Single by Built to Spill

from the album Keep It Like a Secret
- Released: 1999
- Genre: Indie rock
- Length: 5:44
- Label: Warner Bros.
- Producer: Phil Ek

Built to Spill singles chronology
| "Center of the Universe" (1999) | "Carry the Zero" (1999) | "Strange" (2001) |

= Carry the Zero =

Song by Built to Spill

"Carry the Zero" is a song recorded by the American rock band Built to Spill for their fourth studio album, Keep It Like a Secret (1999). It was released as the second single from Keep It Like a Secret in 1999 through Warner Bros. Records. An extended play of the same name was released the same year; it is their first solo EP after the 1995 split EP Built to Spill Caustic Resin.

==Background==
"Carry the Zero" is perhaps considered the band's most popular song. In "Carry the Zero", Martsch "extends a mathematical metaphor" to depict a disaffected relationship. Brett Anderson at The Washington Post depicted the tune as a "guitar manifesto in three movements." The tune remains a celebrated standard at the band's concerts.

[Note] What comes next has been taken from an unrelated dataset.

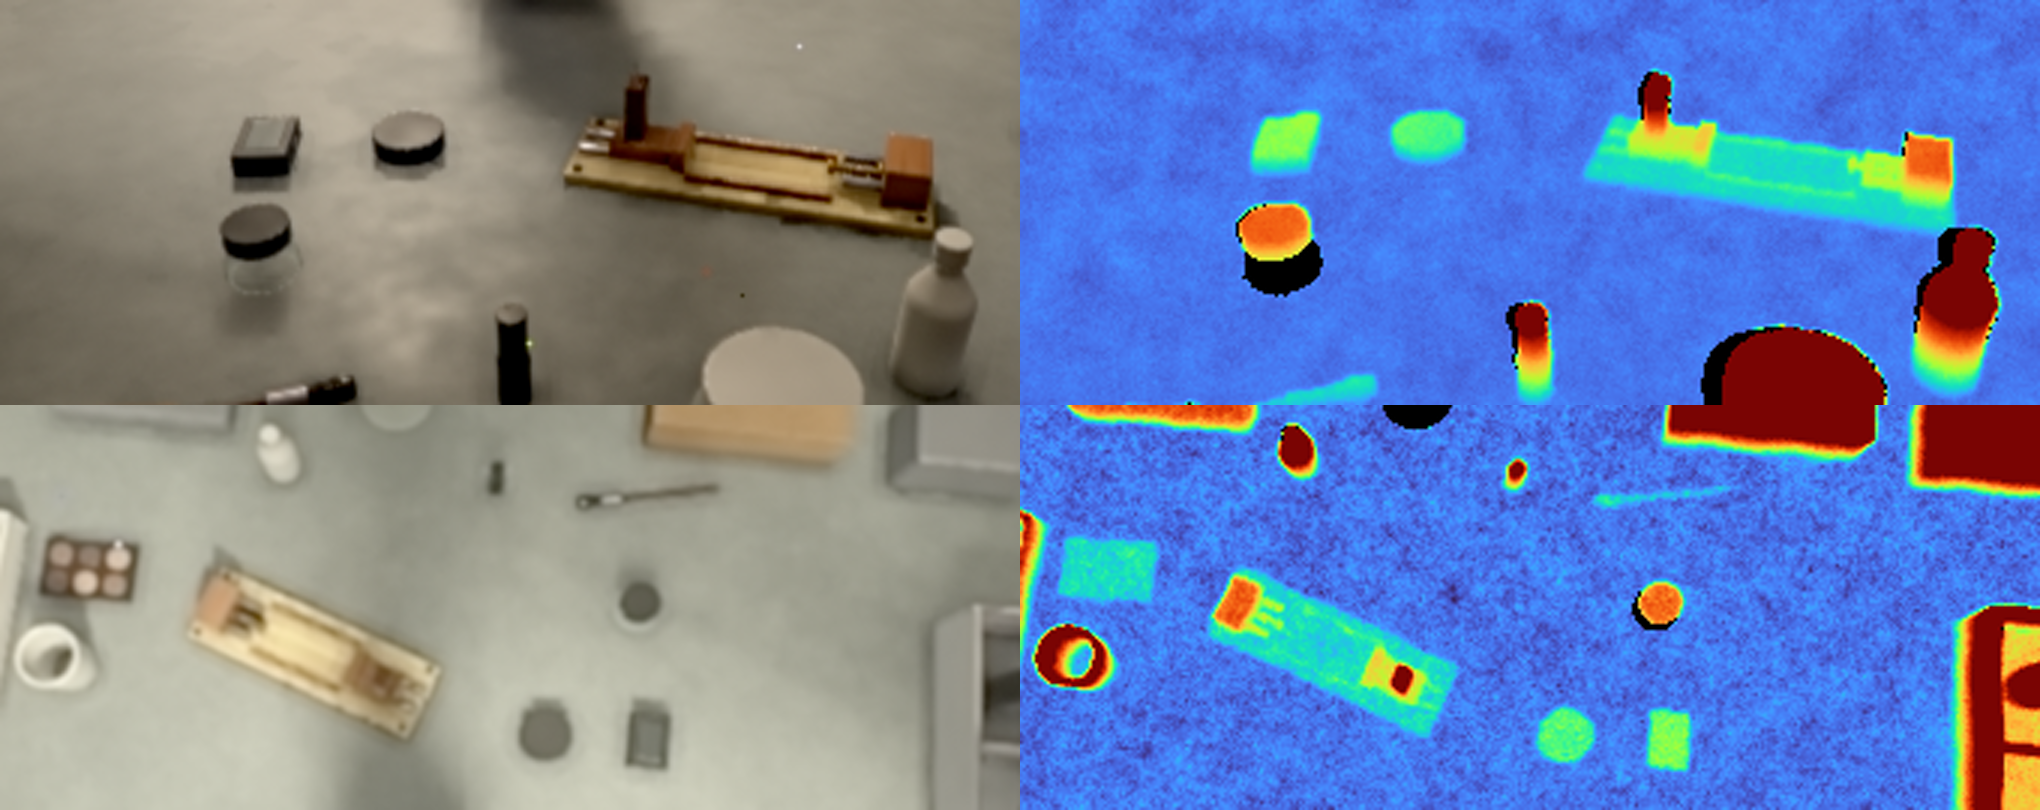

"Carry the Zero" has been popular for a generation of indie musicians: Frances Quinlan covered the song on their 2020 album Likewise, while Michelle Zauner of Japanese Breakfast revealed it was the first song she learned on guitar.

==Reception==
"Carry the Zero" has received wide acclaim from contemporary music critics. David Fricke at Rolling Stone praised the song's "lyric mix of run-on, conversational syntax and curveball wordplay." Pitchfork reviewer Jason Josephes called it "downright pretty," noting that it "merges Cocteau Twins-esque guitars and melody with equal sigh and much more articulate lyrics." The publication later ranked its parent album among the best to come from the Pacific Northwest, with columnist Evan Rytlewski singling out "Zero": "Although Martsch has often written about how the insecurities of youth trail us into adulthood, he’s never done so more movingly than on 'Carry the Zero,' six minutes of tough love packaged in a hug." Reyan Ali of SF Weekly called it "a wistful, lonely, rough-around-the-edges tune."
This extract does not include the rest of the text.